La mayoría de la gente nunca oyó hablar del Sáhara Occidental hasta que Trump reconoció unilateralmente las reivindicaciones de Marruecos sobre esta región en disputa del Magreb la semana pasada a cambio de que aceptara un acuerdo de paz con "Israel", pero en realidad es extremadamente importante para la causa antiimperialista ya que su posición es similar a la de Palestina y Cachemira a los ojos del derecho internacional.

El reconocimiento unilateral por parte de Trump de las reivindicaciones de Marruecos sobre la región del Magreb en disputa del Sáhara Occidental a cambio de que Rabat formalizara sus vínculos de larga data y no tan secretos con Tel Aviv tomó por sorpresa a muchos observadores que antes no estaban familiarizados con este conflicto irresuelto. Palestina y Cachemira ocupan un lugar mucho más destacado a nivel mundial debido a la participación de las potencias nucleares y a los esfuerzos de algunos por centrarse más en la óptica interreligiosa de estos conflictos que en sus orígenes jurídicos internacionales. El Sáhara Occidental no satisface ninguno de esos dos criterios "apasionantes", de ahí que haya sido en gran medida olvidado por la mayor parte del mundo desde que la cuestión pasó por primera vez al primer plano de la política internacional a mediados del decenio de 1970.

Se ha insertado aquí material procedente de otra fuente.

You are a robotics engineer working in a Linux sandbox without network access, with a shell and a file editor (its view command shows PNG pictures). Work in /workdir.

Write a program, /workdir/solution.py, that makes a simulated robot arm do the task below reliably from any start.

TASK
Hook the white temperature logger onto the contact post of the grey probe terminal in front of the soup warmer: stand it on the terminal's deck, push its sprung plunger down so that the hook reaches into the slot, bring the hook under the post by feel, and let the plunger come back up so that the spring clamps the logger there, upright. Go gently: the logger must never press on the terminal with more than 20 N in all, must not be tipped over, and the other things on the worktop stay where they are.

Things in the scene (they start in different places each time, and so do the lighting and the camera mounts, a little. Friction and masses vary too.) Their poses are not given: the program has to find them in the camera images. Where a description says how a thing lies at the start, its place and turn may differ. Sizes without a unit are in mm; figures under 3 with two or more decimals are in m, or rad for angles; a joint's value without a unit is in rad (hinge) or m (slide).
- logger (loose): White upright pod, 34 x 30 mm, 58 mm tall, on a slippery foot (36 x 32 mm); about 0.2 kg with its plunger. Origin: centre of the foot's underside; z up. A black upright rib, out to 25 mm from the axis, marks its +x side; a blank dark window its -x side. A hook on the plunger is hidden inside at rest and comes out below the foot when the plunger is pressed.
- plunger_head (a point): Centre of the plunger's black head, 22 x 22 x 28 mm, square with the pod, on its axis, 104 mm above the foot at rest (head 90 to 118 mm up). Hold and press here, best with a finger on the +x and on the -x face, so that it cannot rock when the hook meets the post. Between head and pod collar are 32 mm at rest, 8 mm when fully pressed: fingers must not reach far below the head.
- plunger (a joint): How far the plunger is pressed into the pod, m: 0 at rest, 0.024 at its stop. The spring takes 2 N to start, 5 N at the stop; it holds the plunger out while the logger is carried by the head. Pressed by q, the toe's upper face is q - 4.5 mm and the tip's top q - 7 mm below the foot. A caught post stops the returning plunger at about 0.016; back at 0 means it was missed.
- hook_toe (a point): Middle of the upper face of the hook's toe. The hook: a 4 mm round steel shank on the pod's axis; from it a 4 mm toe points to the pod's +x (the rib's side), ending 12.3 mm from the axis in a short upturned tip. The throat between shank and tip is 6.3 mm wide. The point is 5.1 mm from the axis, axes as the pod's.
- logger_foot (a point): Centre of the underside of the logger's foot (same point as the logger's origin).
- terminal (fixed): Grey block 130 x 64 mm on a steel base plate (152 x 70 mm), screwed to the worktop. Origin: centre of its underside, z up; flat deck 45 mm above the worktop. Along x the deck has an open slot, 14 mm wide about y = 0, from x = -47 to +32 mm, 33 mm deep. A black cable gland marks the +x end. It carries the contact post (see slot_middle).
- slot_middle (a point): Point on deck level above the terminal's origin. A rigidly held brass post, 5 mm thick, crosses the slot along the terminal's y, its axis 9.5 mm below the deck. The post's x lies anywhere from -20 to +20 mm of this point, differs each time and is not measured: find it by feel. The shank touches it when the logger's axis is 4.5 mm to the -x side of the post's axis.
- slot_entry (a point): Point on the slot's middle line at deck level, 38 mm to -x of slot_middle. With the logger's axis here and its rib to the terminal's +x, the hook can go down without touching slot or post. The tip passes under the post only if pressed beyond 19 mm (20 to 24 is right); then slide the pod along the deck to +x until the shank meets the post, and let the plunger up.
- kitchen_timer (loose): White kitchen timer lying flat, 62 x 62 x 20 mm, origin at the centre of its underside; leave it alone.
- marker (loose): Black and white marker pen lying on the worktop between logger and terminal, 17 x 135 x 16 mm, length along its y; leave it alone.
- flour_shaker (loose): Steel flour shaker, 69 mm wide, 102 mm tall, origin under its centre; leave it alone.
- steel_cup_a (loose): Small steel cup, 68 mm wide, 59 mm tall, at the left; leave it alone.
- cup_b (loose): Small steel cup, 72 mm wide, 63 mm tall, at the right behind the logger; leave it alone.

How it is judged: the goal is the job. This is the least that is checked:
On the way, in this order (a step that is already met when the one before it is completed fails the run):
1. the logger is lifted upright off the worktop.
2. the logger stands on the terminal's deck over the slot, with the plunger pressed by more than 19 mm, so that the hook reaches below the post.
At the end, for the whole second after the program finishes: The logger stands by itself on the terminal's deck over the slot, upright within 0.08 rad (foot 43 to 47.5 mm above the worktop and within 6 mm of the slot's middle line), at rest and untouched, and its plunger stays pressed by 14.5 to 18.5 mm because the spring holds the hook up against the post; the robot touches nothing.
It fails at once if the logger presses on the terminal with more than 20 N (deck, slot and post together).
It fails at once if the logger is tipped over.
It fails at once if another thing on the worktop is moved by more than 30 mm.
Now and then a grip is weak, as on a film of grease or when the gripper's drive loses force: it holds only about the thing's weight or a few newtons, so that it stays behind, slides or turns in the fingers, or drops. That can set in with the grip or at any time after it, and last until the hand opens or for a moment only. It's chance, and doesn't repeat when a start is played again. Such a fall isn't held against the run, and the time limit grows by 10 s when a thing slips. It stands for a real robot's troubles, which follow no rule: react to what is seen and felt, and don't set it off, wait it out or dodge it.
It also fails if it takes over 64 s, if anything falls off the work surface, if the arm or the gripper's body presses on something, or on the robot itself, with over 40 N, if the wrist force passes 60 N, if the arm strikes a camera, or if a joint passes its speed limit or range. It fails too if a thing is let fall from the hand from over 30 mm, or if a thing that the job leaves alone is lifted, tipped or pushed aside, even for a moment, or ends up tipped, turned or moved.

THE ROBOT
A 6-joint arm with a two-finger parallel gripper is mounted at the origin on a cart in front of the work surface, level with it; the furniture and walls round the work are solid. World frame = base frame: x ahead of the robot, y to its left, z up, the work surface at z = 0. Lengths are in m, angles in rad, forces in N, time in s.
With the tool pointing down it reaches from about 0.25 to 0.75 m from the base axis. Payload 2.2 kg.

El proceso de "descolonización" de la España franquista vio como el país totalitario se negó a conceder la independencia al Sahara Occidental, dividiéndolo en cambio entre el vecino Marruecos y Mauritania en contra de los deseos del pueblo indígena saharaui representado por el Frente Polisario. Este grupo a su vez proclamó la República Árabe Saharaui Democrática con el apoyo de la vecina Argelia, que tiene una rivalidad histórica con Marruecos y también simpatizó con causas socialistas como ésta durante la Vieja Guerra Fría. Mauritania acabó abandonando sus reivindicaciones sobre la región en disputa y, tras más de una década de lucha, Marruecos y el Sáhara Occidental llegaron a un acuerdo respaldado por las Naciones Unidas en 1991 para celebrar un referéndum sobre el estatuto político de la región.

La votación nunca se llevó a cabo porque las dos partes en conflicto no se pusieron de acuerdo sobre quiénes podían votar, siendo el principal problema la insistencia de Marruecos en dejar participar a los colonos. El Sáhara Occidental también está dividido de hecho por un muro de arena que el ejército de ocupación construyó para solidificar su control sobre aproximadamente el 80% del territorio. Con el reconocimiento unilateral por parte de Trump de la reivindicación de Rabat sobre toda la región (que podría ser seguida eventualmente por otras como "Israel"), así como la posterior decisión de su gobierno de avanzar en un acuerdo de armas de 1.000 millones de dólares, es extremadamente improbable que el fin del mes pasado de los 29 años de alto el fuego se traduzca en algún avance serio para el Frente Polisario.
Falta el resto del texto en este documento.